For example, an agriculture-focused application wants to include a temperature layer on their map that is strictly focused on temperatures that may affect plants and crops like frost and freeze information (opens in a new tab). So we start with the temperatures weather layer and provide a custom colorscale configuration for our sample fill with a color stop at each temperature value that defines the categorical temperature range (e.g. hard freeze, freeze, frost):

map.addWeatherLayer('temperatures', {
    paint: {
        sample: {
            drawRange: { max: FtoC(36) },
            colorscale: {
                stops: [
                    FtoC(-80), '#992BFF',
                    FtoC(28), '#0046FF', // hard freeze value stop
                    FtoC(32), '#73DAFC', // freeze value stop
                    FtoC(36), '#73DAFC' // frost value stop
                ],
                interpolate: false
            }
        }
    }
});

You will notice in the above code that we start our first color stop at -80 degrees F in order to color all values below 28 degrees F our hard freeze color.
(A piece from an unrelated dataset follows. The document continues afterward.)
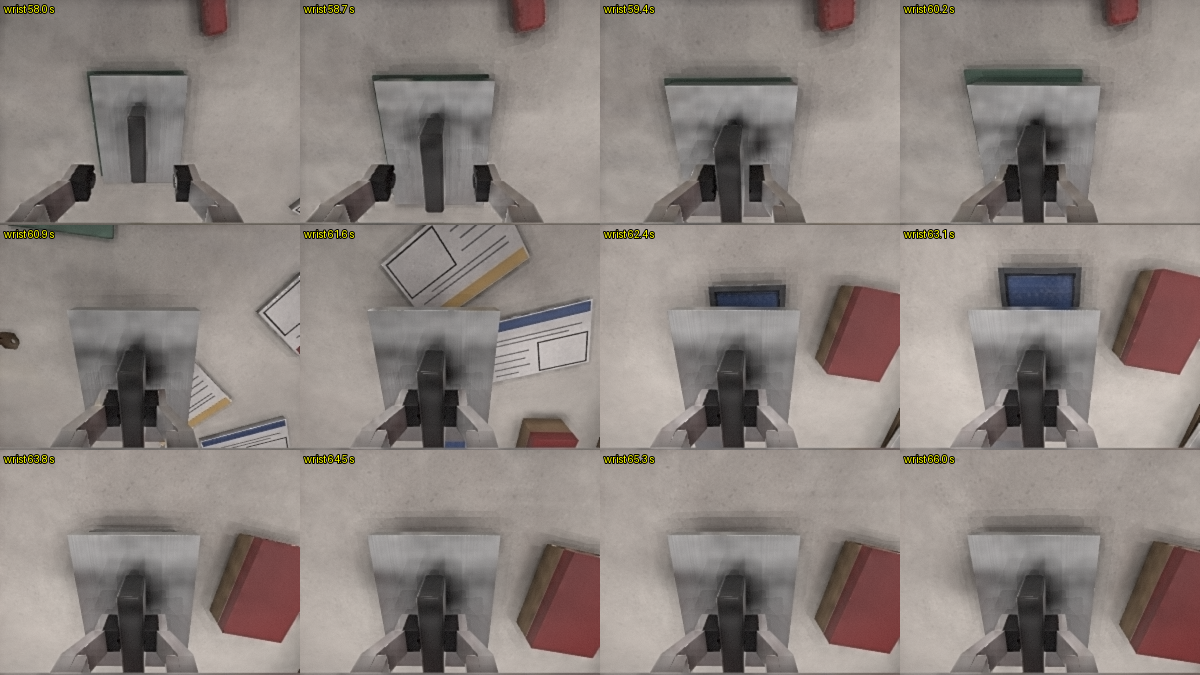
We are also setting a custom sample.drawRange with a max of 36 degrees F since we don't want to render any temperature data whose value is greater than that max since we only care about freezing temperatures. We can omit a min value in the drawRange since we still want to render all data below 36 degrees F.

The color scale interpolation must also be disabled so that color values aren't interpolated between the defined color stops and we want clear divisions between the three temperature categories. For this, we have set sample.colorscale.interpolate to false.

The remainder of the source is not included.